McCoy noted that as Trump refuses to guarantee a peaceful transition of power, suggesting 1.5 million Floridians wrongfully voted would only fuel his accusations of a rigged election.
With the election just weeks away, recent polls showing the former vice-president and president are locked in a tight race for the battleground state. As Democrats fight to turn out the vote, Meade’s virtual outreach is amplified by athletes and celebrities who, in recent weeks, have raised millions to clear returning citizens’ debts.

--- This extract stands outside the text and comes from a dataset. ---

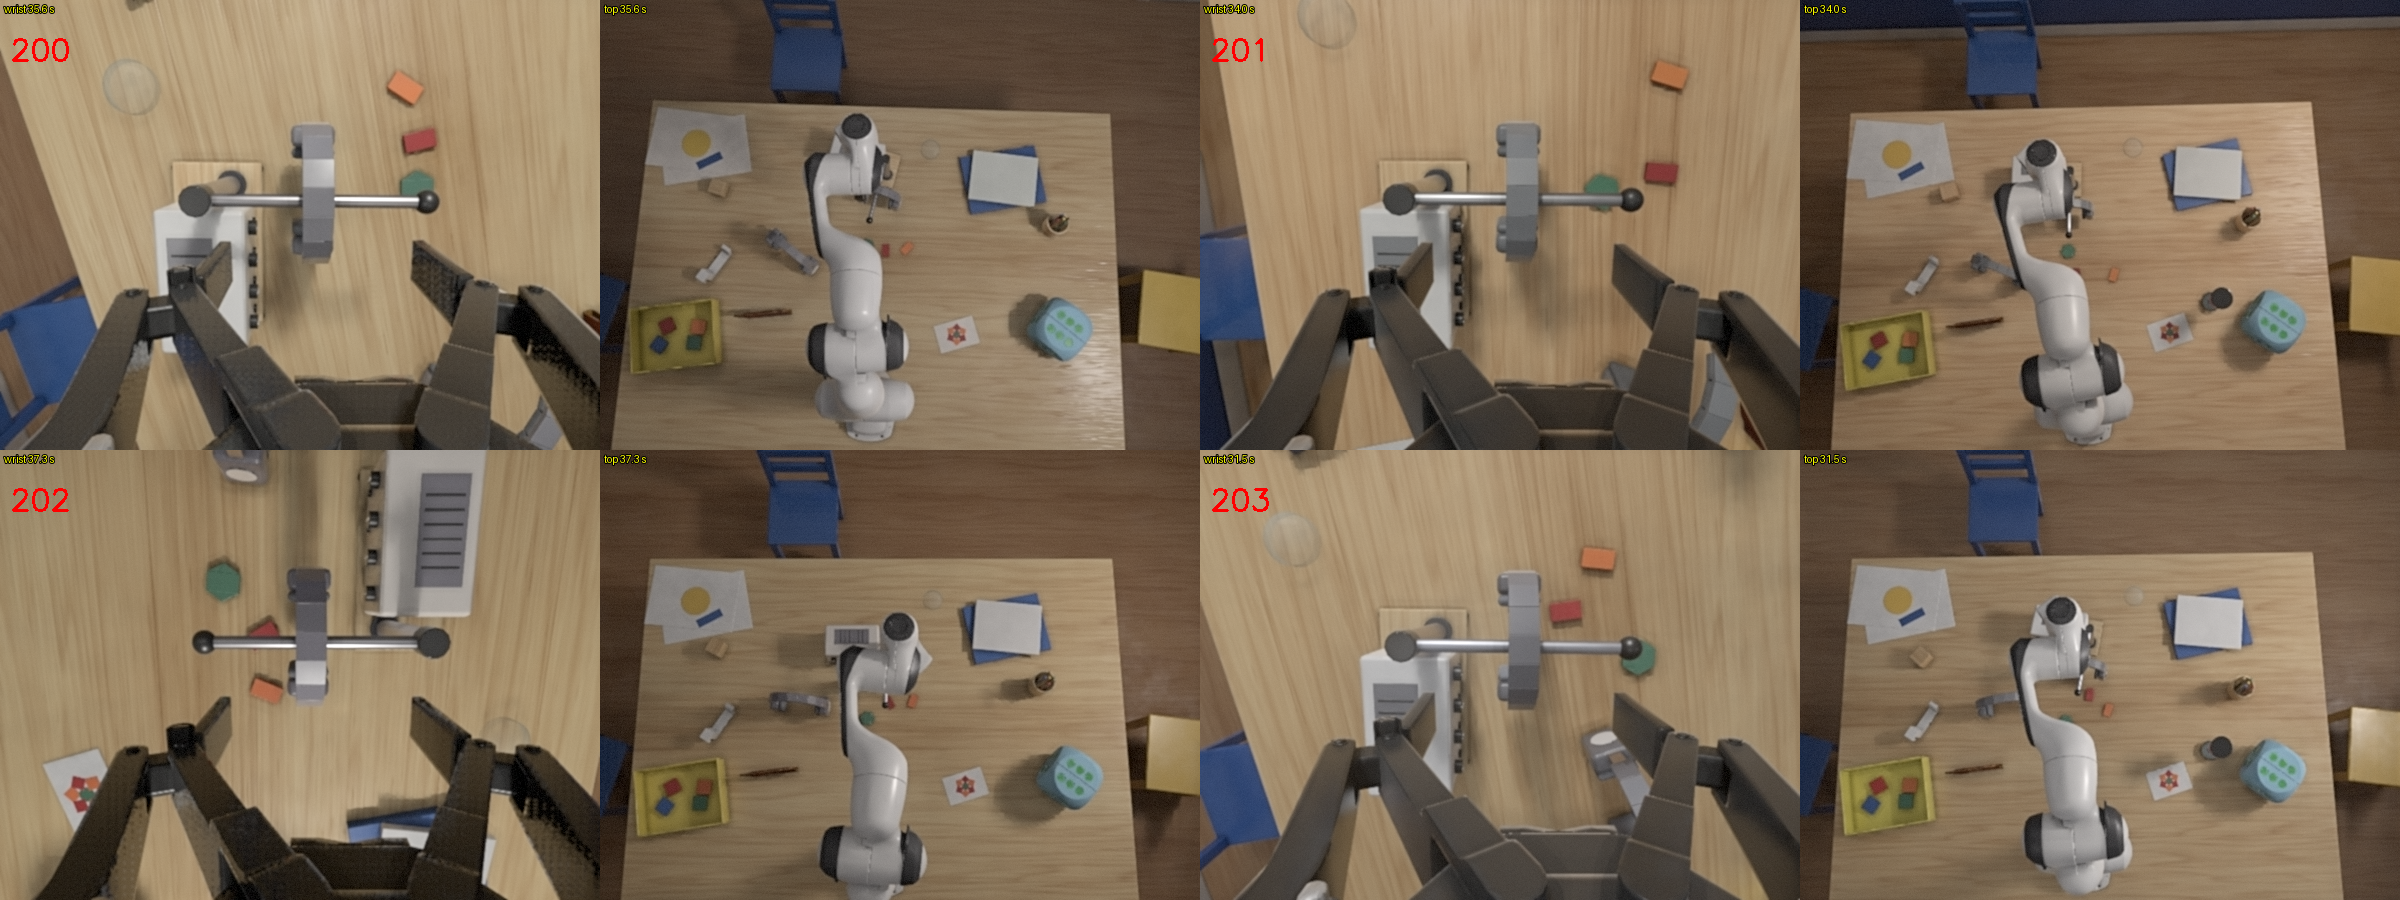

He likens the unprecedented moment to Juneteenth — or 19 June 1865. On that day, two years after Abraham Lincoln signed the Emancipation Proclamation, the last remaining enslaved African Americans on a plantation located in Galveston, Texas, learned of their freedom.
“Coincidentally, we’re coming up on the second-year anniversary of the passing of Amendment 4,” he said. “And there are still people who do not know that they are free.”
Meade’s own freedom was delayed after a board deferred his appeal for clemency in September. Still, he said the fight continues as Black voters across the nation exercise their freedom to hold Democrats, Republicans – and everyone in between – accountable to their vote.
“We’re not going to be just voting for someone because they have a ‘D’ or an ‘R’ next to their name,” he said. “We’re going to be voting for someone who recognizes and respects our humanity.”